Jimmy got out of the whole lemonade stand business and targeted a smaller, more lucrative demographic.
'Any restrictions on the amount of luggage you can lose?'
"Of course I'm aware of reality! I mean, we met in St. Thomas, got engaged in Austria, announced it in London and now we're getting married in the Flatbush Jewish Center!"

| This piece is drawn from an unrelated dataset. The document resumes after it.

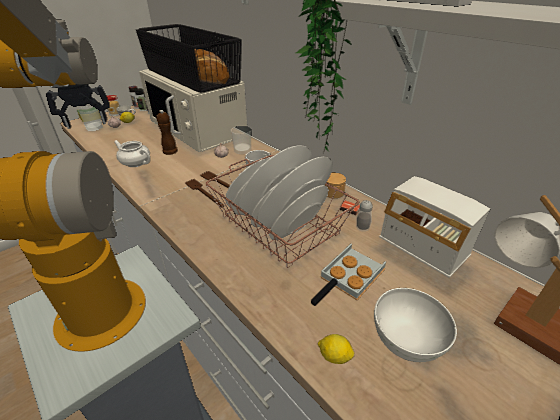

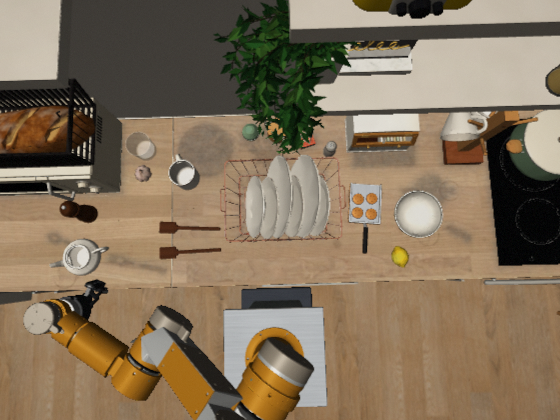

Tags:new york, new york city, ny, nyc, international, travel, traveller, travellers, travelling, traveler, travelers, traveling, exotic, london, st. thomas, austria, jewish, jewish wedding, jewish weddings, wedding, weddings, marriage, marriages, bride, brides, bride-to-be, reality, reality check, relationship, relationships, love, whirlwind romance, couple, couples
'I've been a flatulence analyst for 15 years. . . I'll quit when it stops being fun. . .'
'No, I still haven't gotten around to making my 'to-do' list yet. . .'
'Good news. Even though you've been spending way beyond your means, the IMF is giving you a bailout. It seems you're too big to fail.'
'Whew! Done! ... oh for crying out loud! You gotta be kidding me!'
'Sorry, I've gotta take this...'
28,000 BC. Dr. Og discovers you can't get blood from a stone.
'Uh-Oh. . . Got a flat!'
You need to learn punctuation. I'ts, important later! 'in life'
Accident free button gives an electric shock.
It was then that Jerry realized he may have a drinking problem.